Note: If there is a mortgage, Medi-Cal only permits the use of mom’s gross rental income to pay the interest portion of the monthly mortgage, but not the principal portion. Fortunately, however, the interest portion is usually the lion’s share of most mortgage obligations, and in these situations, the family is usually able to muster the modest additional funds necessary to cover the smaller principal portion. It may also be prudent to rent out the home to reduce the risk of vandalism (vacant homes are at greater risk), and to eliminate the risk that mother’s homeowner’s insurance may lapse (which may well occur were the home left vacant).
And even though the net rental income, after payment of these expenses, will increase mom’s SOC, this increase does not impose any real financial hardship upon mom, as it is essentially funded by the renter.
Where your goal is to preserve mom’s home, this rental option is likely the most practical method of preserving your mother’s home, honoring her wishes, and avoiding a forced sale.
References: 22 CCR §50605 [“Maintenance Need–Persons in Long Term Care“. and §(b)(3) “verified medical determination”]; 22 CCR §50508 [“Net Income From Property“. Calculation of “net income” from property].
Note: the Medi-Cal Home Upkeep Allowance limited to only $209 per month even with physician certification; Medi-Cal Eligibility Division Information Letter No.: I 09-01 (April 16, 2009). Note, an Assembly Bill has been introduced into the California Legislature that would, if passed, increase this home upkeep allowance: AB 1042 (Wood); Text of AB 1042
Q. I am setting up a “Living Trust” and considering name all three of my children, together, as successor co-trustees. Do you have any thoughts as to whether that makes sense?
A. Yes, I do. Your desire to treat all of your children equally, or at least not to appear to favor one over the others, is understandable. However, naming all to serve together is not generally a good idea, and here’s why:
Need for Unanimity in Every Trust Decision: Unless your trust provides otherwise, California law requires that – where there are multiple trustees – all decisions by the trustees must be unanimous. What if one of your children does not agree with a decision suggested by the others? You may then have a “stalemate”. This would be of special concern if your children do not always agree with one another. Indeed, sometimes sibling rivalries — which were never fully resolved during childhood– might manifest in your children as adults, impairing the smooth administration of your trust.
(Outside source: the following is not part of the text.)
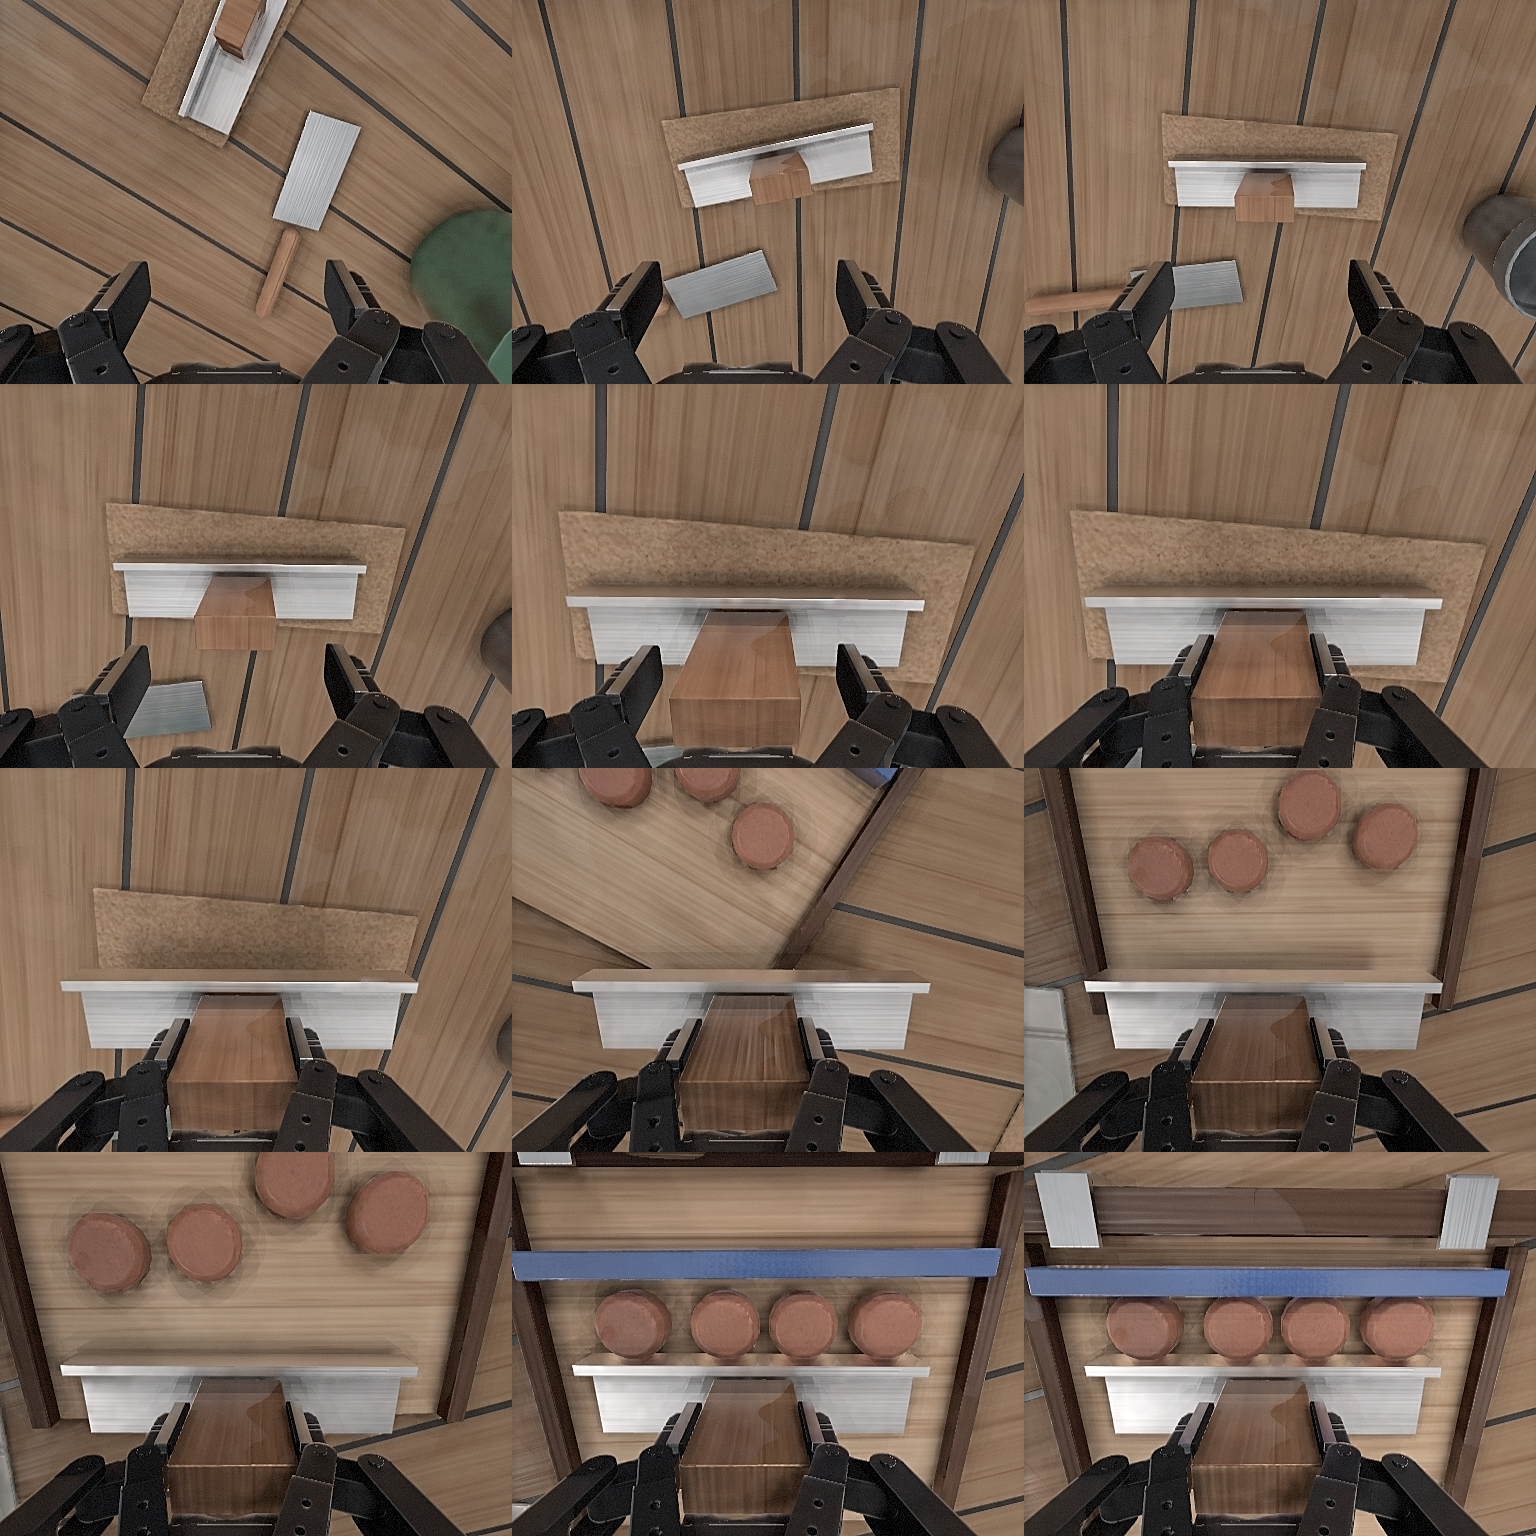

Majority Rule? Providing that any decision must be made by a majority of the co-trustees might be a solution, providing that there are always at least three co-trustees. But, if for any reason one of your children were unable or unwilling to serve, reducing the co-trustees to only two, California law would generally then require unanimity between the remaining two.
Disagreements Could Present Problems: If one of your trustees felt that the others were acting inappropriately and, perhaps, in breach of their fiduciary duty, the non-consenting trustee(s) might then have a duty to petition the court to resolve the issue and/or to seek the removal of the offending trustee(s). Not only would this court proceeding potentially exacerbate the relationship between your children, but it would likely involve a significant expense to the trust, something that you would presumably prefer to avoid.
Authorize Actions by Any Trustee, Alone?: If you are determined to name all three of your children as co-trustees, you might consider a special provision in your trust to authorize trust action upon the signature of one (1) trustee, alone, albeit providing that he or she must first confer with the others. Again, however, if your co-trustees do not get along, empowering any trustee to have this unilateral power could again create problems: if the other two co-trustees disagree with the proposed action, and yet the initiating trustee nevertheless goes forward with it, his/her doing so will undoubtedly create further rift in your children’s relationship.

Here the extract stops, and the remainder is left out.